Hospitals, practices differ in cybersecurity preparedness

Eighty percent of providers report experiencing a recent “significant security incident,” according to a HIMSS cybersecurity survey, leading more organizations to make security a top business priority.

The respondents cite three primary challenges behind their information security efforts: phishing attacks, virus/malware incidents and proactively addressing the results of a risk assessment.

The poll of 183 healthcare security professionals closely resembles the results from last year, though this new report reveals differences in security preparedness between hospitals and doctor’s offices.

Acute care providers, for instance, were significantly more likely to use tools such as patch and vulnerability management tools, mobile device management and single sign-on. Less than half the organizations in both groups used multifactor authentication and data-loss-prevention tools.

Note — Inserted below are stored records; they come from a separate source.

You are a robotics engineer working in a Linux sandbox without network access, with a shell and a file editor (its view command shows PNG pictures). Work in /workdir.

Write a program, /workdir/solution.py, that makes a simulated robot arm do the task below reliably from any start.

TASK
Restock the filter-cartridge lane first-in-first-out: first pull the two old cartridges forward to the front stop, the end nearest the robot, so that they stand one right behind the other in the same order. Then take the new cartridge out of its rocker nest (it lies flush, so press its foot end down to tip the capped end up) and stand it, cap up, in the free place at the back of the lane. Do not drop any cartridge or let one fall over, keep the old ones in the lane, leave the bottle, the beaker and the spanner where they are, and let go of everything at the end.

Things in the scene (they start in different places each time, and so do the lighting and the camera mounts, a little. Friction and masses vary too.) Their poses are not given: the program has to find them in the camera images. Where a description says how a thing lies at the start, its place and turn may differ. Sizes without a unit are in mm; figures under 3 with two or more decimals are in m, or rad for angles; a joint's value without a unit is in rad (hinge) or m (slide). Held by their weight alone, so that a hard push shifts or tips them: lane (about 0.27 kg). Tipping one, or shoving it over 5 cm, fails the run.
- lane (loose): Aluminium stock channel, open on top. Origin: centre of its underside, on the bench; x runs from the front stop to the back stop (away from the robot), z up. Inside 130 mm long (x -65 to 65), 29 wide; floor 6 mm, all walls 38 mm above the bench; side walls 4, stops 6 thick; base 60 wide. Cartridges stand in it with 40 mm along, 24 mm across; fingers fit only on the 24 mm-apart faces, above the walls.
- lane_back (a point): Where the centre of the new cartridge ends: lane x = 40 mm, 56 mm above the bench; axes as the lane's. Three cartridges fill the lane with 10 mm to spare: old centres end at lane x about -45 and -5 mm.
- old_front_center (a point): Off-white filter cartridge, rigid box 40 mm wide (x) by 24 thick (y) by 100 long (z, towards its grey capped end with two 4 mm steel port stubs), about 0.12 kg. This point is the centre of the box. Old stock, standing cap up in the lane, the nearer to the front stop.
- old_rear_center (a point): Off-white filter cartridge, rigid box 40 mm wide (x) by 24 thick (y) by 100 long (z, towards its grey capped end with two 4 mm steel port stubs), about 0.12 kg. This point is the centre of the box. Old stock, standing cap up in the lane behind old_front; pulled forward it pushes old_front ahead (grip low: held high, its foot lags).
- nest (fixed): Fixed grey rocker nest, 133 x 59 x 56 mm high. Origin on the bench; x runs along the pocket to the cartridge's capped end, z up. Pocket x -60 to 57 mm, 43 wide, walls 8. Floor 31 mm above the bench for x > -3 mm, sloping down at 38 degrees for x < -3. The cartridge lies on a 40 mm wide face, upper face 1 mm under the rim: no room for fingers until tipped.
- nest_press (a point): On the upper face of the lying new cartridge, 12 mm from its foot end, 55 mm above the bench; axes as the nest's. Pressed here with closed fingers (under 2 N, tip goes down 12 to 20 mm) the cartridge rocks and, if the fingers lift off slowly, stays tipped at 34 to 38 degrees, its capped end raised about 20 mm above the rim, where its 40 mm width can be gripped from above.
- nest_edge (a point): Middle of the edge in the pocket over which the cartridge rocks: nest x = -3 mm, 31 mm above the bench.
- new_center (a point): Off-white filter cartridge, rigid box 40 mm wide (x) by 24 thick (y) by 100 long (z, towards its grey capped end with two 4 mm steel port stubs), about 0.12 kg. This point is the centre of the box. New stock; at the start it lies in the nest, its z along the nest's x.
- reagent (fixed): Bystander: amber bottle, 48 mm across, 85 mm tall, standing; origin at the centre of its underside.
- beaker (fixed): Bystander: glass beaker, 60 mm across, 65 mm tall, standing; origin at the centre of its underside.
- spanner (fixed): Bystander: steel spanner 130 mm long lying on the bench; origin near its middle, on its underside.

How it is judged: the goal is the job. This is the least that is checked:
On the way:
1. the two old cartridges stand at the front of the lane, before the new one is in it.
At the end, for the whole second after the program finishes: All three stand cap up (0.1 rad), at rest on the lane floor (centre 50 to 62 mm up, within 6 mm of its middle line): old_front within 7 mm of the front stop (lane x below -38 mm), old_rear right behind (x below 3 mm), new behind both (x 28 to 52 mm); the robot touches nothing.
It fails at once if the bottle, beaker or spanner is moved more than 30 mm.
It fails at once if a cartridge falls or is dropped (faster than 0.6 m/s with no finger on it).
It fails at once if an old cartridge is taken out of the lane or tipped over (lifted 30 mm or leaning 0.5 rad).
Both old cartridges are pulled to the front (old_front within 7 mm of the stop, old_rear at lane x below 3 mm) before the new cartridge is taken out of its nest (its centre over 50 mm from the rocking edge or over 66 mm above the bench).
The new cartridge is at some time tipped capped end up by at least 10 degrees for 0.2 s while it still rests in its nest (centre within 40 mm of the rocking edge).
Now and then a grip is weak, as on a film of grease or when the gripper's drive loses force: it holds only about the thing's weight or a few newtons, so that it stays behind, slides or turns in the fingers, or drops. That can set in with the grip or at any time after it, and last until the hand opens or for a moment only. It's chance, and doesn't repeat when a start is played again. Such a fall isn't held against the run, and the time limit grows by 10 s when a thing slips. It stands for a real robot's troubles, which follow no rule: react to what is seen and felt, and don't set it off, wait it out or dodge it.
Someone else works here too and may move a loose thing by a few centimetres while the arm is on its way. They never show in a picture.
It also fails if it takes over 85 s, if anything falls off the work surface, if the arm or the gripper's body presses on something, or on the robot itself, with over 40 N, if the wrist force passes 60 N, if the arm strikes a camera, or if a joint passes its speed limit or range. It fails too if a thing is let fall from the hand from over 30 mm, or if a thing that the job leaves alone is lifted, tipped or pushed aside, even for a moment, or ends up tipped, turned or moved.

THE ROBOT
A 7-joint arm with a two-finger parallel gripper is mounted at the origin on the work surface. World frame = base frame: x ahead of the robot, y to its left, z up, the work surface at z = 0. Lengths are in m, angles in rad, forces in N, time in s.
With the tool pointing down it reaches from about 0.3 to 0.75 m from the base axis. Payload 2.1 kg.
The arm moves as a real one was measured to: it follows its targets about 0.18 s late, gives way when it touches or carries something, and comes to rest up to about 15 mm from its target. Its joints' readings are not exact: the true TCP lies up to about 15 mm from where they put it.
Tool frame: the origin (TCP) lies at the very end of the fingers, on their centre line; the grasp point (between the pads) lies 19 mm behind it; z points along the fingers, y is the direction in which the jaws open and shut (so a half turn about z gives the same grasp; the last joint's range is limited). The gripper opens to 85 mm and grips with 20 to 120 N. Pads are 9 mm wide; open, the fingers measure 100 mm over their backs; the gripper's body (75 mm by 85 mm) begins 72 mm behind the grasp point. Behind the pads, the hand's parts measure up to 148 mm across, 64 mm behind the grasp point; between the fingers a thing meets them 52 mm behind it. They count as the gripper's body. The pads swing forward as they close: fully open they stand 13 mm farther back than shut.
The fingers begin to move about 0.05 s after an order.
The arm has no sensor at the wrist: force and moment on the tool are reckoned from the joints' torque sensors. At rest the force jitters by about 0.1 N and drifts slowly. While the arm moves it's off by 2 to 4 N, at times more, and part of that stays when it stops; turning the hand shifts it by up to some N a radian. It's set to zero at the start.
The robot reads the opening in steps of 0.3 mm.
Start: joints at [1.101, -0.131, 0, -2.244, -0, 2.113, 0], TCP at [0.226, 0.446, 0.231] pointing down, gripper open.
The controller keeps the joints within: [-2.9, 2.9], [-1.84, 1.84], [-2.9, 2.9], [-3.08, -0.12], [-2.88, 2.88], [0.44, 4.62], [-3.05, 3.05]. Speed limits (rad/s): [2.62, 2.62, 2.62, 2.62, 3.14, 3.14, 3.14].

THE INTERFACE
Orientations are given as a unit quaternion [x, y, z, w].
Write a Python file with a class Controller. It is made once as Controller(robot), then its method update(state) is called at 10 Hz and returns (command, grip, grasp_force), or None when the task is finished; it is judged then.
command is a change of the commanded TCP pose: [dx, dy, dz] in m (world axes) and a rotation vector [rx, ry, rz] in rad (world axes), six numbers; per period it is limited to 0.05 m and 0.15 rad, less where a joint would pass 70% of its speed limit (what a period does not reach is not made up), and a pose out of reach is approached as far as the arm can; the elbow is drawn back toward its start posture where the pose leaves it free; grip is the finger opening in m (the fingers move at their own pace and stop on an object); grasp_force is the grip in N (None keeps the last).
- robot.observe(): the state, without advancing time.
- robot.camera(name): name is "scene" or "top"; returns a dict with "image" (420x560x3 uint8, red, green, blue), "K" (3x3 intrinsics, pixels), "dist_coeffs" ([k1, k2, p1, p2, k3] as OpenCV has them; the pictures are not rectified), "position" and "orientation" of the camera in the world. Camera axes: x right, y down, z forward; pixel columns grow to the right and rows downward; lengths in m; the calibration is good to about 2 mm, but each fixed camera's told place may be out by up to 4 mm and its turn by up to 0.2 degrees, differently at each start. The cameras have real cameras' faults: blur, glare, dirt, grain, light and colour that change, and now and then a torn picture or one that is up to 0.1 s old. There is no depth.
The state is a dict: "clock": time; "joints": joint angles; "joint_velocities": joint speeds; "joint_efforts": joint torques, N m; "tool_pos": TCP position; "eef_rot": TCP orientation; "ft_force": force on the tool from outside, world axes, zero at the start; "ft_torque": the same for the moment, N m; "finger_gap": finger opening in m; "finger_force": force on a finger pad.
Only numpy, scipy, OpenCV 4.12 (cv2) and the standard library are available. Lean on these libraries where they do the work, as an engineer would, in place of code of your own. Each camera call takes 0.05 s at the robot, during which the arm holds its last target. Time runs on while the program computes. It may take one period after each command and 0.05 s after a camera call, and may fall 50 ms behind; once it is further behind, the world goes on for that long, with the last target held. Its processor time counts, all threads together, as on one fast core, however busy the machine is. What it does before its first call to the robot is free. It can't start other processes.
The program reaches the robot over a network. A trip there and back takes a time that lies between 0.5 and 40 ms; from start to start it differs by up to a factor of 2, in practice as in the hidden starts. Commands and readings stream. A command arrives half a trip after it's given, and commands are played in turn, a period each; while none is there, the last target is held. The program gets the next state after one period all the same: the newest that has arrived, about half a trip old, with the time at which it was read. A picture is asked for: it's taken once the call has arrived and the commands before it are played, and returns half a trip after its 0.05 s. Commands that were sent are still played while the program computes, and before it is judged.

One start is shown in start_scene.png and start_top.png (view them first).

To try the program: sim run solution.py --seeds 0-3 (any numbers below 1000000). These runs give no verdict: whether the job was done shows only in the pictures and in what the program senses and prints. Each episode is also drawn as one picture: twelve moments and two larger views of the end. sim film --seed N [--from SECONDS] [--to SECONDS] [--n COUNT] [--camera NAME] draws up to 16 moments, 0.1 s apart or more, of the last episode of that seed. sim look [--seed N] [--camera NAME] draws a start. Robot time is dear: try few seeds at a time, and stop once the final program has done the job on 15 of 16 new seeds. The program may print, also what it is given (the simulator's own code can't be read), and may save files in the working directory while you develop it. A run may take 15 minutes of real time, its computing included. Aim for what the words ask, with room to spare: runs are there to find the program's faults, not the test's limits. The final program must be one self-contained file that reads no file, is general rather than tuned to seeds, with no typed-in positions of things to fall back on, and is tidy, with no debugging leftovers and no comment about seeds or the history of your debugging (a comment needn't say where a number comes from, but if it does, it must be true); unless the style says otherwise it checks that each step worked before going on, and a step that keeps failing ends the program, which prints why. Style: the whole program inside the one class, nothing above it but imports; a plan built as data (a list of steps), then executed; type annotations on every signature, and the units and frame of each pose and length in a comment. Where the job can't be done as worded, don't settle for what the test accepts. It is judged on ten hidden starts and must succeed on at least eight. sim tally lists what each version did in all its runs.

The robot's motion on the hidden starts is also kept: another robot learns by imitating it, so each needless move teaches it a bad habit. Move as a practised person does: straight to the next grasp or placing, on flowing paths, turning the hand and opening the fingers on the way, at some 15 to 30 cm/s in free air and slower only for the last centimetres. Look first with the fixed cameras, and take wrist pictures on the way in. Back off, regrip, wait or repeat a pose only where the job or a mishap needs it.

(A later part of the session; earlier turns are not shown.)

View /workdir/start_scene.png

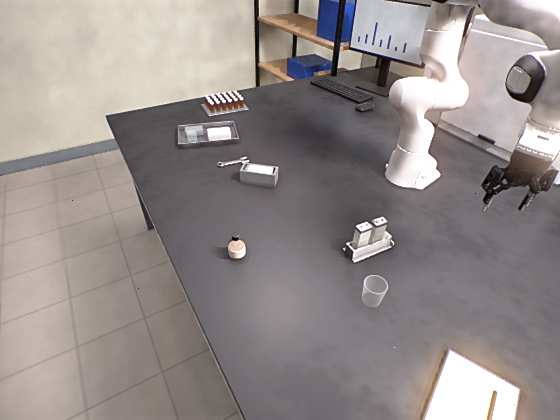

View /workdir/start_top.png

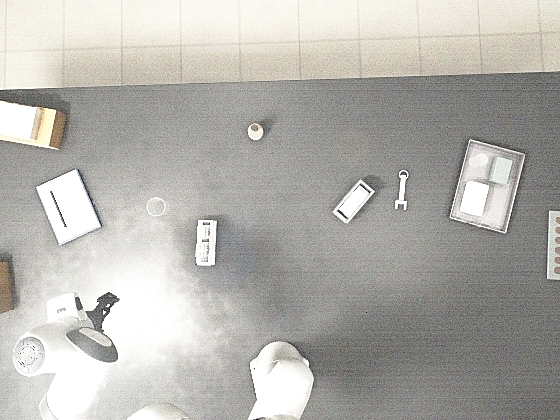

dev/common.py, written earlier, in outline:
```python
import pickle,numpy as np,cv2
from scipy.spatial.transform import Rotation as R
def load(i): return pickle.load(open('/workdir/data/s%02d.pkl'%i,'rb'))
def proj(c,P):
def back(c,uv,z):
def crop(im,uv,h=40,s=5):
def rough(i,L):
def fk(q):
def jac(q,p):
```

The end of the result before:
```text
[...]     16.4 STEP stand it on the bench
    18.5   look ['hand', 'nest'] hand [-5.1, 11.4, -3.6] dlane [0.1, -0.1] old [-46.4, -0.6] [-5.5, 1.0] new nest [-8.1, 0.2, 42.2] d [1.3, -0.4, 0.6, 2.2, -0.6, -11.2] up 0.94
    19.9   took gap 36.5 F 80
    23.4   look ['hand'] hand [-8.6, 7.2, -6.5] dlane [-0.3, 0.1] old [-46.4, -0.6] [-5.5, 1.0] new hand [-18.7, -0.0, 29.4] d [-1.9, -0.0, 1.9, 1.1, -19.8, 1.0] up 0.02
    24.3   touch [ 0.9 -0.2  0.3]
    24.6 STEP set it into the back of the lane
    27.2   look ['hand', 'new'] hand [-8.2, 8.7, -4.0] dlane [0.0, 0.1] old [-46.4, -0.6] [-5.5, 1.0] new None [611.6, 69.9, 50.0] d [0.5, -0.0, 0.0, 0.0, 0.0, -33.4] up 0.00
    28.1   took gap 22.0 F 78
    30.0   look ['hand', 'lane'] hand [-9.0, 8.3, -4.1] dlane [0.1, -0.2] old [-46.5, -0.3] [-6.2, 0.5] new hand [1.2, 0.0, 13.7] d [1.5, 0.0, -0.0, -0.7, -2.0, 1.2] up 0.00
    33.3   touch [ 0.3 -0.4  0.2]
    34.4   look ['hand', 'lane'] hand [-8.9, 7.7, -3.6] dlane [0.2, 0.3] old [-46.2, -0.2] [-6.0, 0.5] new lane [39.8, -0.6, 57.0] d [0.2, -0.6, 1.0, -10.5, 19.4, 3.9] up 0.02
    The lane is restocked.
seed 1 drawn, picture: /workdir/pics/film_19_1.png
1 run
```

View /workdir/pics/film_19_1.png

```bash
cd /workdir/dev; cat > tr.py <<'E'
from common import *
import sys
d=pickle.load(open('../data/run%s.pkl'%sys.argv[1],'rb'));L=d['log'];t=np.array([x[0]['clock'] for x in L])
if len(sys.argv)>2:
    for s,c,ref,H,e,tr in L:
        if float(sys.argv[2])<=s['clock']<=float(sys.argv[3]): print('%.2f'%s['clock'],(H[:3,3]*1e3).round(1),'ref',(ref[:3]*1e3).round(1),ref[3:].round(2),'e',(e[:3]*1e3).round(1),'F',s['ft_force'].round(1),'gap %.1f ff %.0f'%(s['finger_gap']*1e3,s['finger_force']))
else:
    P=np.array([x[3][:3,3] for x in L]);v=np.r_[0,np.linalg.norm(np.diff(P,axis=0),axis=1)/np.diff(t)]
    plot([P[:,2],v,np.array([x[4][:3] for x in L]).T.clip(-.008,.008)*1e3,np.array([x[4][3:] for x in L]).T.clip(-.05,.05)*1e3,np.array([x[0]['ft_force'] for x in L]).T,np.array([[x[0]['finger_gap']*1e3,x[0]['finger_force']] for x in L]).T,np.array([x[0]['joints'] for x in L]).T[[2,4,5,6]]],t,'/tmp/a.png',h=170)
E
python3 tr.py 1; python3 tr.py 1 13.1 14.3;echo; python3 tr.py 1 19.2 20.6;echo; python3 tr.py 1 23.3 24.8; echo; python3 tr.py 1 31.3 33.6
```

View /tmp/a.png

The report’s authors, however, raised alarm about organizations failing to use even basic security protections. Only 84.9 percent (acute) and 90.3 percent (non-acute) of providers use antivirus and anti-malware software. Just 78.2 percent (acute) and 90.3 percent (non-acute) use firewalls.

The survey also found that:

  • 68.1 percent of acute and 48.4 percent of non-acute organizations encrypt data in transit
  • 61.3 percent of acute and 48.4 percent of non-acute providers encrypt data at rest
  • 59.7 percent of acute and 61.3 percent of non-acute providers use audit logs to track each access to patient and financial records

Both groups report they have enhanced security capabilities in the past year, though on a 7-point scale, they ranked their preparedness in the mid-4 range. They cite lack of appropriately trained staff and budget constraints among the reasons they’re not doing more.